In a 13-page document, the Department of Justice urged U.S. District Judge Paula Xinis to revoke two injunctions from August 2025 and February 2026. They argued that Judge Xinis, appointed by Barack Obama, is the sole obstacle preventing Abrego Garcia’s deportation to West Africa.
The government contended that Judge Xinis caused the delay she used as a basis to release Abrego Garcia and twice prohibited his removal to a third country.
“The Court cannot both create the hindrance that delays removal and prolongs detention, while also ruling that such detention is unjustifiably prolonged,” the filing stated, critiquing Judge Xinis’ actions as legal missteps that kept Abrego Garcia in the U.S. and out of detention.

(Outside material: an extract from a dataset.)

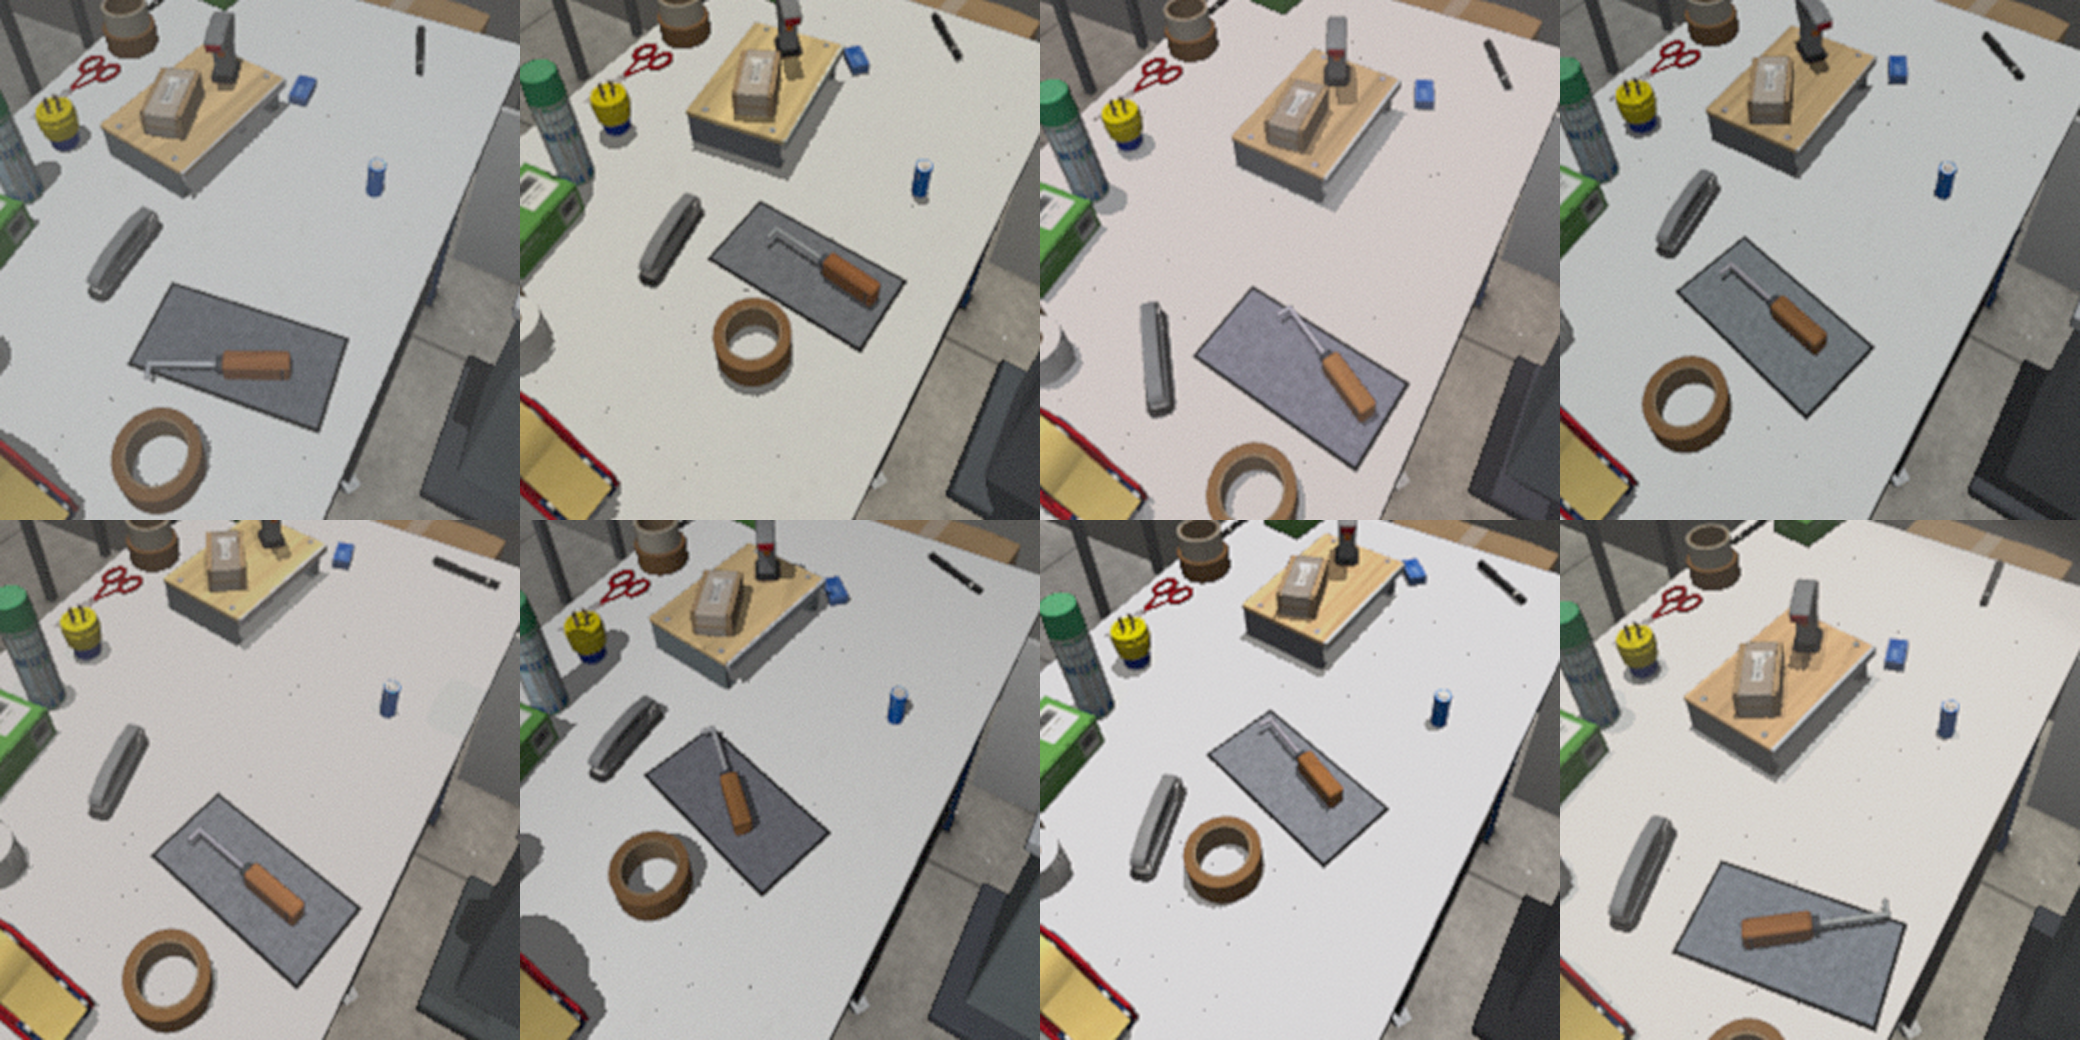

The Trump administration expressed readiness to deport the wrongly removed Salvadoran man to Liberia.
“This Court should terminate the current injunctions as they are based on legal errors and are not equitable when applied in the future. Termination is justified by the evidence provided in Exhibit A of this motion, which shows that the U.S. government is ready and able to deport the Petitioner to Liberia, with the only barrier being the Court’s injunction preventing his removal,” the filing concluded.
What followed was a complaint about Xinis’ decision to leave the government’s dissolution motion pending “for months” on end, claiming the judge “failed to acknowledge that the Court’s own prior injunction against removal is the sole impediment to Petitioner’s prompt removal.” The government framed that as an inexplicable about-face, considering the judge “invited the government to move to dissolve the injunction barring Petitioner’s removal when it was ready to effectuate the removal” of Abrego Garcia.
“This Court committed clear legal error by not recognizing the impact of its own preliminary injunction barring Plaintiff’s removal,” the DOJ added.
As Law&Crime reported in December, Xinis ruled that the Trump administration held Abrego Garcia “without lawful authority” and “affirmatively misled” the court on Costa Rica’s willingness to accept him as a refugee. While the government had floated its intentions to deport Abrego Garcia to various African countries, whether Uganda, Eswatini, Ghana, or Liberia, the petitioner expressed a willingness to self-deport to Costa Rica.
The judge then ripped the administration for “their misrepresentation to the Court that Liberia is now the only country available to Abrego Garcia[.]”
In the present day, the DOJ contends that it is prepared to send the petitioner to Liberia and that Xinis’ orders are the lone roadblock to an “extremely expeditious” removal.
“The Court’s orders barring Petitioner’s removal and barring any brief detention incident to removal are the only impediment to Petitioner’s immediate removal. It is clearly erroneous, and a manifest injustice, to permit a petitioner to manufacture a legal obstacle to his removal and then hold that that legal obstacle suffices to prevent detention pending removal,” the DOJ said, seeking a ruling by April 17.